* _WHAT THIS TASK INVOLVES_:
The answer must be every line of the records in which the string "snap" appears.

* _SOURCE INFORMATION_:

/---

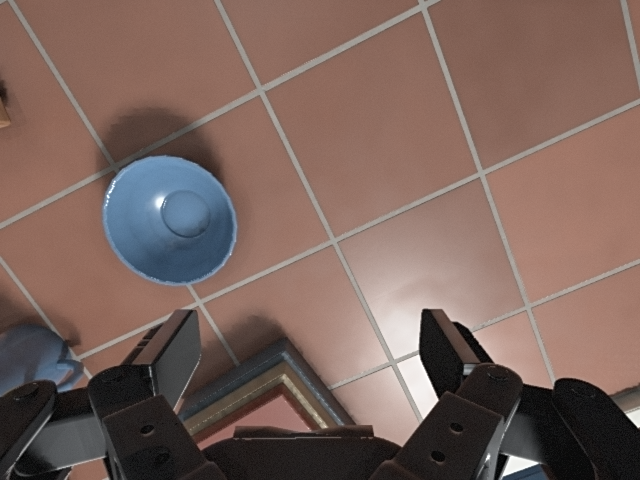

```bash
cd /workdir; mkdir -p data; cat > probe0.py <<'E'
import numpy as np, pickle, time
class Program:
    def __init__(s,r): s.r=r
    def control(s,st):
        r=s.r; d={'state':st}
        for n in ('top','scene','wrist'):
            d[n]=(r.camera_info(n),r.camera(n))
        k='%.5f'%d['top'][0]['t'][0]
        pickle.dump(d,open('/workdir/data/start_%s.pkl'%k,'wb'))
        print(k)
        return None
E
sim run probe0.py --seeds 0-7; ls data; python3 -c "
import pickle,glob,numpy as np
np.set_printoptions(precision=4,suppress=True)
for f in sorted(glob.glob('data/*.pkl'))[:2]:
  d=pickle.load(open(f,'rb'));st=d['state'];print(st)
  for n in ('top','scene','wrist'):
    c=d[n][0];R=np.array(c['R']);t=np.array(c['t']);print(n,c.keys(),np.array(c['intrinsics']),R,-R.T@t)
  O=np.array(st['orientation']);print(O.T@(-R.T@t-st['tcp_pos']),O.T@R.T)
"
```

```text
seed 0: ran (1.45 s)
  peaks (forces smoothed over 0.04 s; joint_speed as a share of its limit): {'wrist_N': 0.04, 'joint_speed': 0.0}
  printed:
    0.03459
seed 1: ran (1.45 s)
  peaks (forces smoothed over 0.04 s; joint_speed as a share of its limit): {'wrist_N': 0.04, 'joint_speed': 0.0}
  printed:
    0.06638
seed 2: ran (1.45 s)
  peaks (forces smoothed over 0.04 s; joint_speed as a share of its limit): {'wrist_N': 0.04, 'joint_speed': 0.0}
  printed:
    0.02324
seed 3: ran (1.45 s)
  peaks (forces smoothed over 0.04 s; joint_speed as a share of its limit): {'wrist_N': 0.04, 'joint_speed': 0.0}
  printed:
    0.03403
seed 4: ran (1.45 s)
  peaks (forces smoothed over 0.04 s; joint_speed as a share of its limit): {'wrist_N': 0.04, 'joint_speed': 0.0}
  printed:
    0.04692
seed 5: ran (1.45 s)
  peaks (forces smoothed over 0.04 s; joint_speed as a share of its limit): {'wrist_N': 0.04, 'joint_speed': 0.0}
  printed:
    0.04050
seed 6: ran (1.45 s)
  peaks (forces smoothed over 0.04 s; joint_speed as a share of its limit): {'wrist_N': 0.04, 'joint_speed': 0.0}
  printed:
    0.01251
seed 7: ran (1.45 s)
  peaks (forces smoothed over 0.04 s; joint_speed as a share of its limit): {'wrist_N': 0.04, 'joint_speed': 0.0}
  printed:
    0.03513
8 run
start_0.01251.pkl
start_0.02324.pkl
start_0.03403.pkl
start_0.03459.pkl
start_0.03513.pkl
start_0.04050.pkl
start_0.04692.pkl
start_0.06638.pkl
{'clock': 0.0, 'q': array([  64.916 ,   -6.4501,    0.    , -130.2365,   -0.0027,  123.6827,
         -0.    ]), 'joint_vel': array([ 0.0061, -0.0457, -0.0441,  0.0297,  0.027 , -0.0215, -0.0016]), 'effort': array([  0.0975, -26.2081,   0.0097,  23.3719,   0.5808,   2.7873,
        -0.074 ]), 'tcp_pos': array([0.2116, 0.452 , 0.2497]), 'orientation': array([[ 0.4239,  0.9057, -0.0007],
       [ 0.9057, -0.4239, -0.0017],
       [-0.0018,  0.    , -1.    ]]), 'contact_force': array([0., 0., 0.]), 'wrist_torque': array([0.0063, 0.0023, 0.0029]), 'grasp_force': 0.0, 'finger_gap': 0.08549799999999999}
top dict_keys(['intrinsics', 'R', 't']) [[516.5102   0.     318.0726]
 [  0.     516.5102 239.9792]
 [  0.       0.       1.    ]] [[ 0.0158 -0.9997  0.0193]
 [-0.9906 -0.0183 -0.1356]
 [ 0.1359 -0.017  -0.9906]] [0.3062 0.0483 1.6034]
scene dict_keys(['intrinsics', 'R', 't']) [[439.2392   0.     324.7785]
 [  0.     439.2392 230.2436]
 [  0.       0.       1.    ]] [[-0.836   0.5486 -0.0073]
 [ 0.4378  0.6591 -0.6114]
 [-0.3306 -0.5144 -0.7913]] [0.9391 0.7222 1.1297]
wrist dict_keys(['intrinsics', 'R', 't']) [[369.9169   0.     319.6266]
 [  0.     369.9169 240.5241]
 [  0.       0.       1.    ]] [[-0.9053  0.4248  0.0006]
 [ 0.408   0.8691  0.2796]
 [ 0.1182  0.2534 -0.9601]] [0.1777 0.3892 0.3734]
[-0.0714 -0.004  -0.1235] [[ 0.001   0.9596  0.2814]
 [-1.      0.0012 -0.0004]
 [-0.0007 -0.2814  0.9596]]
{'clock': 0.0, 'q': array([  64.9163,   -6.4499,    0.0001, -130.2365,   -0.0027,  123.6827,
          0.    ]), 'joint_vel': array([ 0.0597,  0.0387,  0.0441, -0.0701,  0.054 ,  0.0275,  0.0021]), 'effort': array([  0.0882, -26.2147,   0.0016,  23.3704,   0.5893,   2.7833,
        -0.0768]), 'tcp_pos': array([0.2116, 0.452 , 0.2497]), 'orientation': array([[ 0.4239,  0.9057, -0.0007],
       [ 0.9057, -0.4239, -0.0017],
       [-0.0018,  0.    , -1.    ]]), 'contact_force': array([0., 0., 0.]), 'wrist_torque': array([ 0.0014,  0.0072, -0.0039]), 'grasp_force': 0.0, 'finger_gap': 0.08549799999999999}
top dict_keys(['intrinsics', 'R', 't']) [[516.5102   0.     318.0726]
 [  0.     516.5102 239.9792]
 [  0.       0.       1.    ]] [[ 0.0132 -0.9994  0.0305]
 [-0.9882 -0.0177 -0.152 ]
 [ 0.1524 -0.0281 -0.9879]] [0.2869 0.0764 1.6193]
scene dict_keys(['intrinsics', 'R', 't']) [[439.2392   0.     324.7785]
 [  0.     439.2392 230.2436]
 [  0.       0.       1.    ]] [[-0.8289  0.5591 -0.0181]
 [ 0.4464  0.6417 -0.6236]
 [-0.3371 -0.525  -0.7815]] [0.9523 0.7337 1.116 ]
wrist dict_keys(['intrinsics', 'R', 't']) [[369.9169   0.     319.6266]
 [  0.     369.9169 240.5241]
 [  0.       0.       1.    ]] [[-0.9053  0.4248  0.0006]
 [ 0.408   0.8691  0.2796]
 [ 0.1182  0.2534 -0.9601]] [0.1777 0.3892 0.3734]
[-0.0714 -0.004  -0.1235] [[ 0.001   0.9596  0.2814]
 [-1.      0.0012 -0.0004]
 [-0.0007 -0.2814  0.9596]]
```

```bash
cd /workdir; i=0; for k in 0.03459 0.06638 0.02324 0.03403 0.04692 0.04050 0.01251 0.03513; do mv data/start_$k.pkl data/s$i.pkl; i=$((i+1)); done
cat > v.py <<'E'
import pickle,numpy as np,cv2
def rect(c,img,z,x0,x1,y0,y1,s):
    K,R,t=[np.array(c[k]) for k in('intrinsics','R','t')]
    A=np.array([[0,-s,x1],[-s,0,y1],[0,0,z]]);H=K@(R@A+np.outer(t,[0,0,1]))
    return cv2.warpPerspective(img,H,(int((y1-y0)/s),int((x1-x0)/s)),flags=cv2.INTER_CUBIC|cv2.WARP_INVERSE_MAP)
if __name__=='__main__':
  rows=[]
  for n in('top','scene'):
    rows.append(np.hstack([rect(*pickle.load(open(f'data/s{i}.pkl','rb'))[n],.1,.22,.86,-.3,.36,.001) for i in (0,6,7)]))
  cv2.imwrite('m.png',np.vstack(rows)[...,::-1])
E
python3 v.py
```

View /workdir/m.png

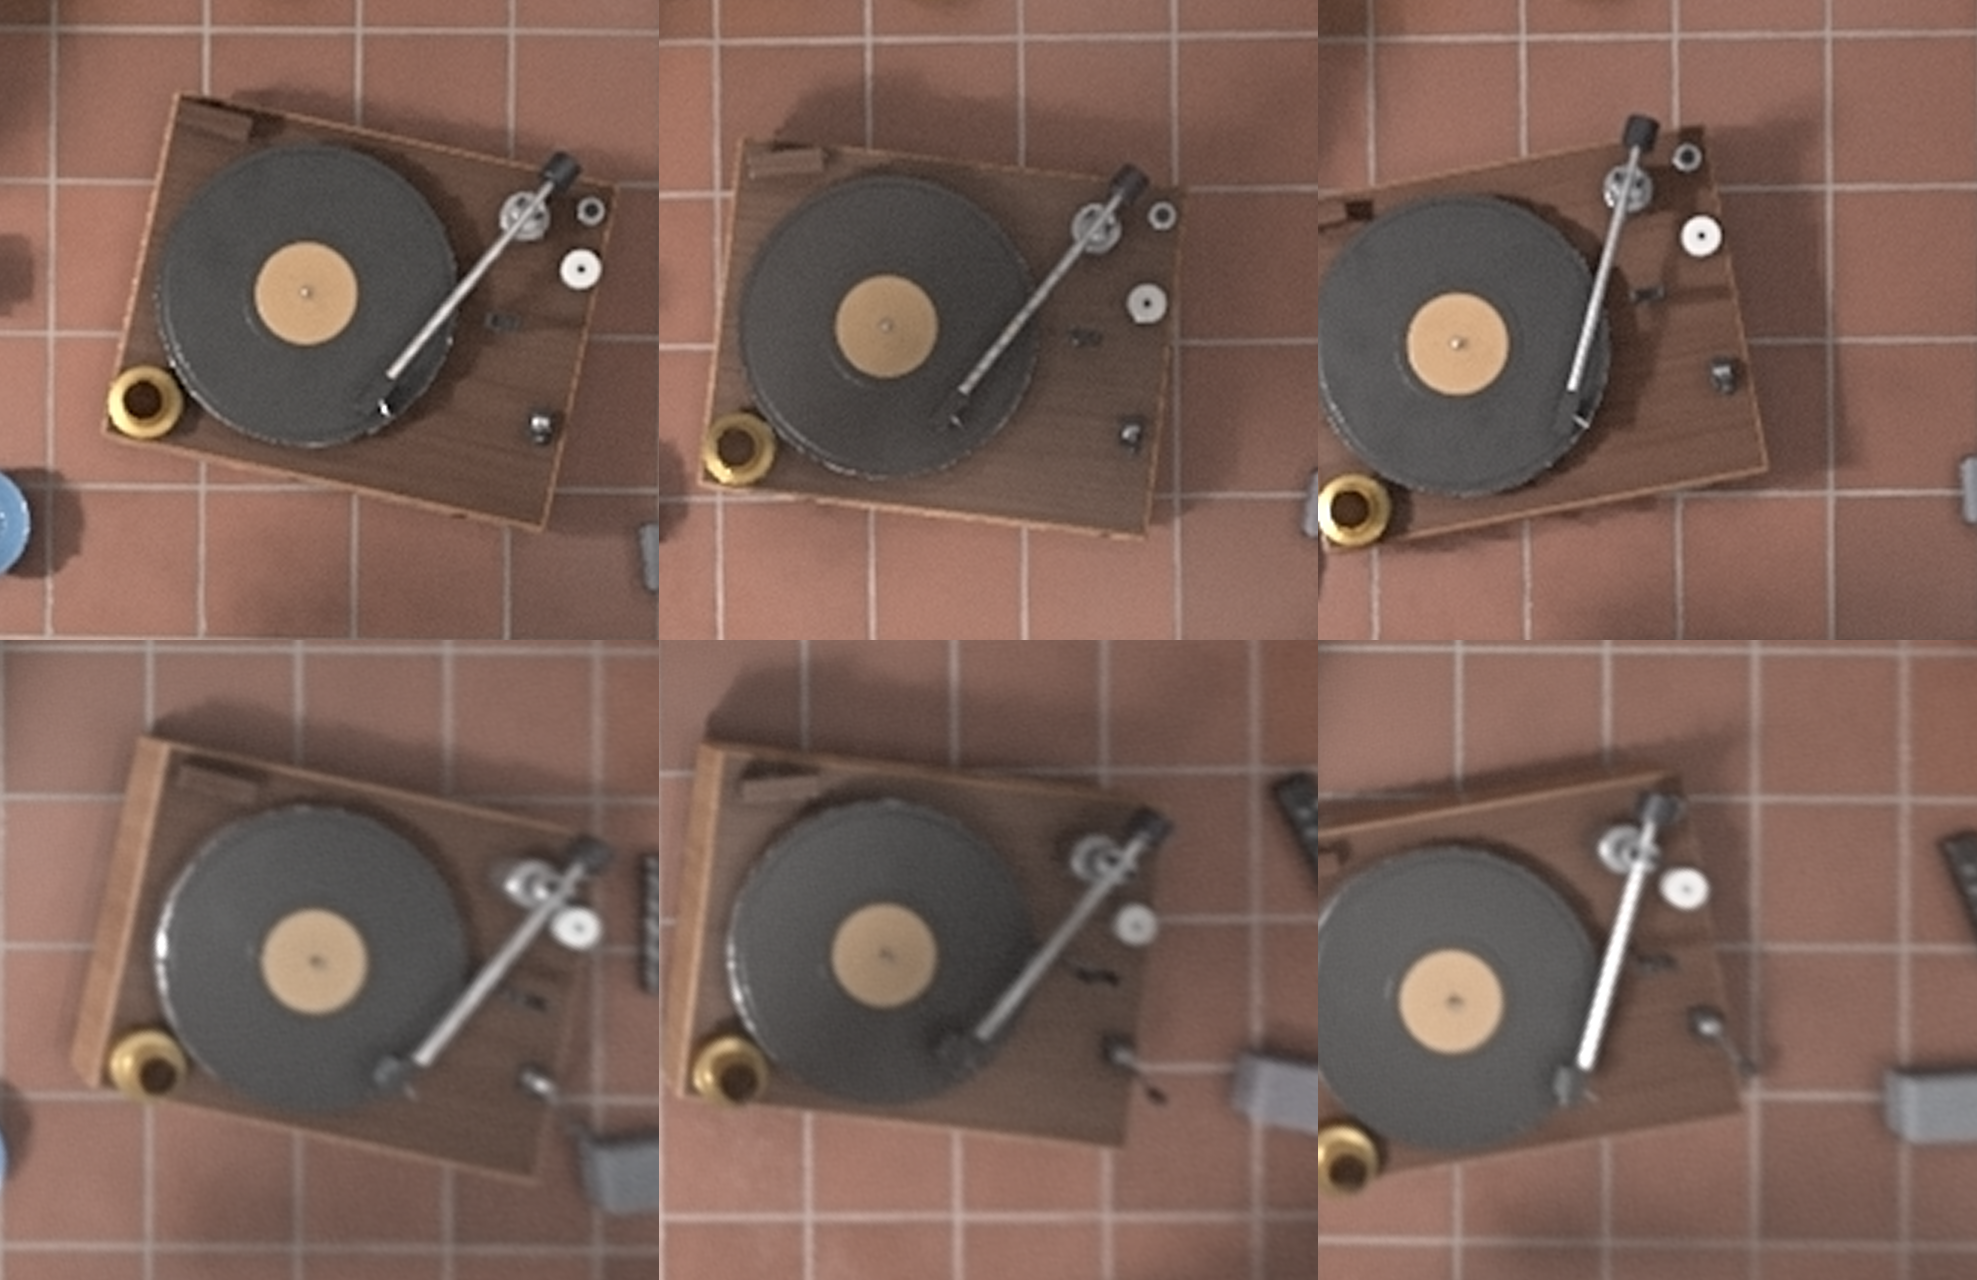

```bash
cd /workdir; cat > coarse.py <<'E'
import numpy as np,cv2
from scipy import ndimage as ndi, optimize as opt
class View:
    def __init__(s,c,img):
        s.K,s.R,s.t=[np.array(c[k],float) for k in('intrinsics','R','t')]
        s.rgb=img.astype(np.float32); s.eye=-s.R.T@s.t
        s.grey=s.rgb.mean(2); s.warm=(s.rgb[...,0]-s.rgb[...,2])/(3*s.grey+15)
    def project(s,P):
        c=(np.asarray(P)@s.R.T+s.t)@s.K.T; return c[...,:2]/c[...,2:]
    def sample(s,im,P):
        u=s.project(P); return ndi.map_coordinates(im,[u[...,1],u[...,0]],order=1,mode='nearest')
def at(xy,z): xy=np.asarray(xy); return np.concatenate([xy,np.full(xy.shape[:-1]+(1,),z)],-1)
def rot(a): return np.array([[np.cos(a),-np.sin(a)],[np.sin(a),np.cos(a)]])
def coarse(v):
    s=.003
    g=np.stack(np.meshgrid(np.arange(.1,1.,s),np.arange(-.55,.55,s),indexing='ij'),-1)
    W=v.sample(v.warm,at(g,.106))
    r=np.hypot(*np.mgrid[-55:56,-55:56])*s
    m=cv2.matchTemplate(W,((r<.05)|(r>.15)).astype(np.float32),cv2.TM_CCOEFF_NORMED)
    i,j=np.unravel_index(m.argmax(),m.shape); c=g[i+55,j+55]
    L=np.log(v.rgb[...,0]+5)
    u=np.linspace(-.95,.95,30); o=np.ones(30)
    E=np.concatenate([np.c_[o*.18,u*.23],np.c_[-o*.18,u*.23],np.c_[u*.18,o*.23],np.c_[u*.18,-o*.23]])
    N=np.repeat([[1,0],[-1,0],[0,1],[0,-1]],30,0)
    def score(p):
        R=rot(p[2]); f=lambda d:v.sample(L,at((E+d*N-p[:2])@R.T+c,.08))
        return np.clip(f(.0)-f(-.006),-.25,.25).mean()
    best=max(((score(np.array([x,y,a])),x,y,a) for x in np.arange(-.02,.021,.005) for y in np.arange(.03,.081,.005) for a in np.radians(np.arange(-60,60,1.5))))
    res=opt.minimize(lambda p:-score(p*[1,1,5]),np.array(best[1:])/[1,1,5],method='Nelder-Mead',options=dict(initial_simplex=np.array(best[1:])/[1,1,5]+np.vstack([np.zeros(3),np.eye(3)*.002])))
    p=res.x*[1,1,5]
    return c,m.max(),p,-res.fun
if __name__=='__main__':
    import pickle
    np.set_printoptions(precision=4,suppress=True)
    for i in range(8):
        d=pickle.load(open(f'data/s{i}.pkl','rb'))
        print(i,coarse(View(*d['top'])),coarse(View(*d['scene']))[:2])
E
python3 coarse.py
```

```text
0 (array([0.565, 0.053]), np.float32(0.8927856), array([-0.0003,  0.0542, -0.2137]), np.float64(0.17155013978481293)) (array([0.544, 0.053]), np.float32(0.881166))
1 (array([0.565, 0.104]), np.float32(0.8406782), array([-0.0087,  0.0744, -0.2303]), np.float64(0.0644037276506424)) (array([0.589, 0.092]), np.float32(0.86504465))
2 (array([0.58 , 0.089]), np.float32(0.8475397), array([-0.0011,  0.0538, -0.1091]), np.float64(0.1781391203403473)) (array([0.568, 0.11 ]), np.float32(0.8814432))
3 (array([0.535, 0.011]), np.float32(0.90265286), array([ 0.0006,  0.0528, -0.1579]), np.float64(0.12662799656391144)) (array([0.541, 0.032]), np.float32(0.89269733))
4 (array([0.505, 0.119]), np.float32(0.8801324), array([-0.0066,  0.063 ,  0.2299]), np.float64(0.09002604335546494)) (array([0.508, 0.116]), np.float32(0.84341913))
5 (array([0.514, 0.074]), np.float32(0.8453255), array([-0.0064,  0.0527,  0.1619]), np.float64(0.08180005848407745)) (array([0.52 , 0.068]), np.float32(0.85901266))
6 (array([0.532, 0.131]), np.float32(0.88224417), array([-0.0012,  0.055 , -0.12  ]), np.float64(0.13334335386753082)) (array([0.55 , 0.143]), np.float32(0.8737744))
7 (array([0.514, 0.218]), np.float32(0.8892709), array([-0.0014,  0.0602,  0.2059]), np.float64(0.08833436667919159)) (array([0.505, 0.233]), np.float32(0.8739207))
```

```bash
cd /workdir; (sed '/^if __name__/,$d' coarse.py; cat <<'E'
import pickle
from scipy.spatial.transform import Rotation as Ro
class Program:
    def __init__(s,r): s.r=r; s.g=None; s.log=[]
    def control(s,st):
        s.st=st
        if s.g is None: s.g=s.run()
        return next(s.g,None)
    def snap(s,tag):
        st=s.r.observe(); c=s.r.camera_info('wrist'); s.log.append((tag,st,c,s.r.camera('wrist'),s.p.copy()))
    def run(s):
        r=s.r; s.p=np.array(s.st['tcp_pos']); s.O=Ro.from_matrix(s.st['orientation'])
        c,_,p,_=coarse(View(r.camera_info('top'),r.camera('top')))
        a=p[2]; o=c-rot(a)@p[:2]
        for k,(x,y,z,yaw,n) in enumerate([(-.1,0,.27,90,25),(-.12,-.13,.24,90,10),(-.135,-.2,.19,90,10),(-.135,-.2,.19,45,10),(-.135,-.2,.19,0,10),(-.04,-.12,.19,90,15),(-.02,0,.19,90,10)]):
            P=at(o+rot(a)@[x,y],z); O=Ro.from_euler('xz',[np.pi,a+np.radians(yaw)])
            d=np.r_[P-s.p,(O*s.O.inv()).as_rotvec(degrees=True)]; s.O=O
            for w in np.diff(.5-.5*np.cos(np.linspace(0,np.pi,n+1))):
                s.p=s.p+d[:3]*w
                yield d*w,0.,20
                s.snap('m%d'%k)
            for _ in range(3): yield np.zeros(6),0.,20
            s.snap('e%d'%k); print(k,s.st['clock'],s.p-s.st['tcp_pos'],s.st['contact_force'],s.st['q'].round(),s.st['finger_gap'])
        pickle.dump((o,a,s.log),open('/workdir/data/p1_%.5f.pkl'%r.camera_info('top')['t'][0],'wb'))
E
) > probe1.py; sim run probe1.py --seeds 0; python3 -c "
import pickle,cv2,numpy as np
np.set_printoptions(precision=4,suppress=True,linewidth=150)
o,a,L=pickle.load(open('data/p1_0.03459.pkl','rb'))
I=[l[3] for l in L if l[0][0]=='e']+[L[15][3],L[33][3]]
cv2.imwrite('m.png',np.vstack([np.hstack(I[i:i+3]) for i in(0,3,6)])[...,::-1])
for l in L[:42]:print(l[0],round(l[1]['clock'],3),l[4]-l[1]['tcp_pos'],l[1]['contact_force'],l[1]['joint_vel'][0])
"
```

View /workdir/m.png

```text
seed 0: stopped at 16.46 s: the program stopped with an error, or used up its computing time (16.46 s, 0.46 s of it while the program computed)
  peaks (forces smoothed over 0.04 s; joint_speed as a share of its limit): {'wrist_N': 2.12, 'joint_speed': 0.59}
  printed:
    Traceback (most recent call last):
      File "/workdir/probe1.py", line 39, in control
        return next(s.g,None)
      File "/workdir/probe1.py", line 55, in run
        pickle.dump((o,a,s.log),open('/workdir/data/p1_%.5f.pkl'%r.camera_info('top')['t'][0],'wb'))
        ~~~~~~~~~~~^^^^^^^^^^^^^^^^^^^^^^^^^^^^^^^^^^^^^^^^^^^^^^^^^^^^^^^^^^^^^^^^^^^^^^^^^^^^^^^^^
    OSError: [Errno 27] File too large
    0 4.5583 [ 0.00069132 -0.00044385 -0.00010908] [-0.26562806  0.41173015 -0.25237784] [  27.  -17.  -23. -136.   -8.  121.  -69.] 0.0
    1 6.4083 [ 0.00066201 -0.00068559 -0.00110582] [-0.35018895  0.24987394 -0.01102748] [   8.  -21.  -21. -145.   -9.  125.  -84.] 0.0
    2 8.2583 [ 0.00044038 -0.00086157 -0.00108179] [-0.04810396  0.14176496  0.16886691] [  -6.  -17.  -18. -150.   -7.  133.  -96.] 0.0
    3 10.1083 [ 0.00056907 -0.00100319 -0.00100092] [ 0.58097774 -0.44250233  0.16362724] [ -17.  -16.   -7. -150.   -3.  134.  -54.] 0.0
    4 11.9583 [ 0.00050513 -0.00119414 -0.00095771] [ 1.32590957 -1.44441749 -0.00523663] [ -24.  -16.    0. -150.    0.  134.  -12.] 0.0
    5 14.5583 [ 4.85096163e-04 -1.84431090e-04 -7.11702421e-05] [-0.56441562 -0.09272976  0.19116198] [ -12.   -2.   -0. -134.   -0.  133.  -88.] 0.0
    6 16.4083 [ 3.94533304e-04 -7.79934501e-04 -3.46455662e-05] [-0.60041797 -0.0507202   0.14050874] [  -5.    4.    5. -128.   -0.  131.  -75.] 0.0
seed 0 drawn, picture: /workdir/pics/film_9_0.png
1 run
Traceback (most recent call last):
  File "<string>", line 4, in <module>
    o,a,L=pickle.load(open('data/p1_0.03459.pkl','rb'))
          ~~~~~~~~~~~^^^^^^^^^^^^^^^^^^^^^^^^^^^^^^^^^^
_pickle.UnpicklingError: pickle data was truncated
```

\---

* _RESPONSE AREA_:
    def snap(s,tag):
                s.snap('m%d'%k)
            s.snap('e%d'%k); print(k,s.st['clock'],s.p-s.st['tcp_pos'],s.st['contact_force'],s.st['q'].round(),s.st['finger_gap'])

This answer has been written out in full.